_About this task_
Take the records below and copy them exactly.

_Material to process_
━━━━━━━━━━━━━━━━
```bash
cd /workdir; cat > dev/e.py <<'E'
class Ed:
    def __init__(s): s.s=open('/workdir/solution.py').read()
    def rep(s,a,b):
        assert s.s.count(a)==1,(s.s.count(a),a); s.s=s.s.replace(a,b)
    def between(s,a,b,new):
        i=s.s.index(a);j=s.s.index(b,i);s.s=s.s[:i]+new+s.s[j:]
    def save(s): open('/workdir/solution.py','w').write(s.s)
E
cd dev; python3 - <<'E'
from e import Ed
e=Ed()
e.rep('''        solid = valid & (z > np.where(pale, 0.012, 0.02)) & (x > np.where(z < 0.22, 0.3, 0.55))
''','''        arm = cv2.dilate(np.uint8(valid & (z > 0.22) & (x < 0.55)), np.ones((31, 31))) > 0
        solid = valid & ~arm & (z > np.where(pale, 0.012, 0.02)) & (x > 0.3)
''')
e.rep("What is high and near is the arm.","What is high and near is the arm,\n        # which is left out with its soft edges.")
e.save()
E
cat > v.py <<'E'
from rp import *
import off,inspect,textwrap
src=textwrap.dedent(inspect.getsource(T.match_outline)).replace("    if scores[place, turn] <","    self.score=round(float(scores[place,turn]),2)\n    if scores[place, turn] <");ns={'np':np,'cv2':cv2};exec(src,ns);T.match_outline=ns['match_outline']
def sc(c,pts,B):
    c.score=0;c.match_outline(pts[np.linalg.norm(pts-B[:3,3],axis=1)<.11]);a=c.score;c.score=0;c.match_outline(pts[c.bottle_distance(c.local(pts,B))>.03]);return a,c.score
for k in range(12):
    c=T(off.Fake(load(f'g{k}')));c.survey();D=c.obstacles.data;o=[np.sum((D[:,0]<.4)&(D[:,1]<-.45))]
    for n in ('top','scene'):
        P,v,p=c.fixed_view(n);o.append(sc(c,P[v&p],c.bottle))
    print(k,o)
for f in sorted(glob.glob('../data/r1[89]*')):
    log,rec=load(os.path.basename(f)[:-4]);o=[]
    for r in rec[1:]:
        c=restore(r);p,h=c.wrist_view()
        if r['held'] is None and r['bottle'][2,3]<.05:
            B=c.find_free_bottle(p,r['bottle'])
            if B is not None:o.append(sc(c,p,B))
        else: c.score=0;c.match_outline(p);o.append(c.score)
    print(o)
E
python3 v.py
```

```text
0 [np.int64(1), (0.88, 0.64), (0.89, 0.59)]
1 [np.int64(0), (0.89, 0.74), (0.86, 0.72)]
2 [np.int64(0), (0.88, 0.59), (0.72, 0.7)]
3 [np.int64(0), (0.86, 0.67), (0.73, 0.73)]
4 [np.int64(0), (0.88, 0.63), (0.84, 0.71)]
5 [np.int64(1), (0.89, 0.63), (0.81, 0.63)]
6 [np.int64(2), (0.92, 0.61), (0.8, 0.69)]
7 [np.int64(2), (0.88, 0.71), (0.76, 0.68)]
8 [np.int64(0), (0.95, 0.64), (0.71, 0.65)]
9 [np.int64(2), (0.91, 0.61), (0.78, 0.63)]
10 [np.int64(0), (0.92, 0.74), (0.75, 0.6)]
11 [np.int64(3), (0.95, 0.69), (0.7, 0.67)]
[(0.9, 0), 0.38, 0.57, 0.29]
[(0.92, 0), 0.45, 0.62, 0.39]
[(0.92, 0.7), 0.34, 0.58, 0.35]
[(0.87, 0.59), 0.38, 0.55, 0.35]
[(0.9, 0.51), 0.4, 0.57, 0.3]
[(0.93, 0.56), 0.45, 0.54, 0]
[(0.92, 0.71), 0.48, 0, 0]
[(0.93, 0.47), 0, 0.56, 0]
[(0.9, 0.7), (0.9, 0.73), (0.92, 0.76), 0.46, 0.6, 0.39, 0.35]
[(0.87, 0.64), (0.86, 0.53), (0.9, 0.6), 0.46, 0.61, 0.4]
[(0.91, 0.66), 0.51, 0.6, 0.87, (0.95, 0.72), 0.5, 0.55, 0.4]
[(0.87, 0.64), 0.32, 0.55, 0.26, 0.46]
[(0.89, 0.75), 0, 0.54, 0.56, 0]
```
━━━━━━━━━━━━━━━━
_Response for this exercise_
```bash
cd /workdir; cat > dev/e.py <<'E'
class Ed:
    def __init__(s): s.s=open('/workdir/solution.py').read()
    def rep(s,a,b):
        assert s.s.count(a)==1,(s.s.count(a),a); s.s=s.s.replace(a,b)
    def between(s,a,b,new):
        i=s.s.index(a);j=s.s.index(b,i);s.s=s.s[:i]+new+s.s[j:]
    def save(s): open('/workdir/solution.py','w').write(s.s)
E
cd dev; python3 - <<'E'
from e import Ed
e=Ed()
e.rep('''        solid = valid & (z > np.where(pale, 0.012, 0.02)) & (x > np.where(z < 0.22, 0.3, 0.55))
''','''        arm = cv2.dilate(np.uint8(valid & (z > 0.22) & (x < 0.55)), np.ones((31, 31))) > 0
        solid = valid & ~arm & (z > np.where(pale, 0.012, 0.02)) & (x > 0.3)
''')
e.rep("What is high and near is the arm.","What is high and near is the arm,\n        # which is left out with its soft edges.")
e.save()
E
cat > v.py <<'E'
from rp import *
import off,inspect,textwrap
src=textwrap.dedent(inspect.getsource(T.match_outline)).replace("    if scores[place, turn] <","    self.score=round(float(scores[place,turn]),2)\n    if scores[place, turn] <");ns={'np':np,'cv2':cv2};exec(src,ns);T.match_outline=ns['match_outline']
def sc(c,pts,B):
    c.score=0;c.match_outline(pts[np.linalg.norm(pts-B[:3,3],axis=1)<.11]);a=c.score;c.score=0;c.match_outline(pts[c.bottle_distance(c.local(pts,B))>.03]);return a,c.score
for k in range(12):
    c=T(off.Fake(load(f'g{k}')));c.survey();D=c.obstacles.data;o=[np.sum((D[:,0]<.4)&(D[:,1]<-.45))]
    for n in ('top','scene'):
        P,v,p=c.fixed_view(n);o.append(sc(c,P[v&p],c.bottle))
    print(k,o)
for f in sorted(glob.glob('../data/r1[89]*')):
    log,rec=load(os.path.basename(f)[:-4]);o=[]
    for r in rec[1:]:
        c=restore(r);p,h=c.wrist_view()
        if r['held'] is None and r['bottle'][2,3]<.05:
            B=c.find_free_bottle(p,r['bottle'])
            if B is not None:o.append(sc(c,p,B))
        else: c.score=0;c.match_outline(p);o.append(c.score)
    print(o)
E
python3 v.py
```

```text
0 [np.int64(1), (0.88, 0.64), (0.89, 0.59)]
1 [np.int64(0), (0.89, 0.74), (0.86, 0.72)]
2 [np.int64(0), (0.88, 0.59), (0.72, 0.7)]
3 [np.int64(0), (0.86, 0.67), (0.73, 0.73)]
4 [np.int64(0), (0.88, 0.63), (0.84, 0.71)]
5 [np.int64(1), (0.89, 0.63), (0.81, 0.63)]
6 [np.int64(2), (0.92, 0.61), (0.8, 0.69)]
7 [np.int64(2), (0.88, 0.71), (0.76, 0.68)]
8 [np.int64(0), (0.95, 0.64), (0.71, 0.65)]
9 [np.int64(2), (0.91, 0.61), (0.78, 0.63)]
10 [np.int64(0), (0.92, 0.74), (0.75, 0.6)]
11 [np.int64(3), (0.95, 0.69), (0.7, 0.67)]
[(0.9, 0), 0.38, 0.57, 0.29]
[(0.92, 0), 0.45, 0.62, 0.39]
[(0.92, 0.7), 0.34, 0.58, 0.35]
[(0.87, 0.59), 0.38, 0.55, 0.35]
[(0.9, 0.51), 0.4, 0.57, 0.3]
[(0.93, 0.56), 0.45, 0.54, 0]
[(0.92, 0.71), 0.48, 0, 0]
[(0.93, 0.47), 0, 0.56, 0]
[(0.9, 0.7), (0.9, 0.73), (0.92, 0.76), 0.46, 0.6, 0.39, 0.35]
[(0.87, 0.64), (0.86, 0.53), (0.9, 0.6), 0.46, 0.61, 0.4]
[(0.91, 0.66), 0.51, 0.6, 0.87, (0.95, 0.72), 0.5, 0.55, 0.4]
[(0.87, 0.64), 0.32, 0.55, 0.26, 0.46]
[(0.89, 0.75), 0, 0.54, 0.56, 0]
```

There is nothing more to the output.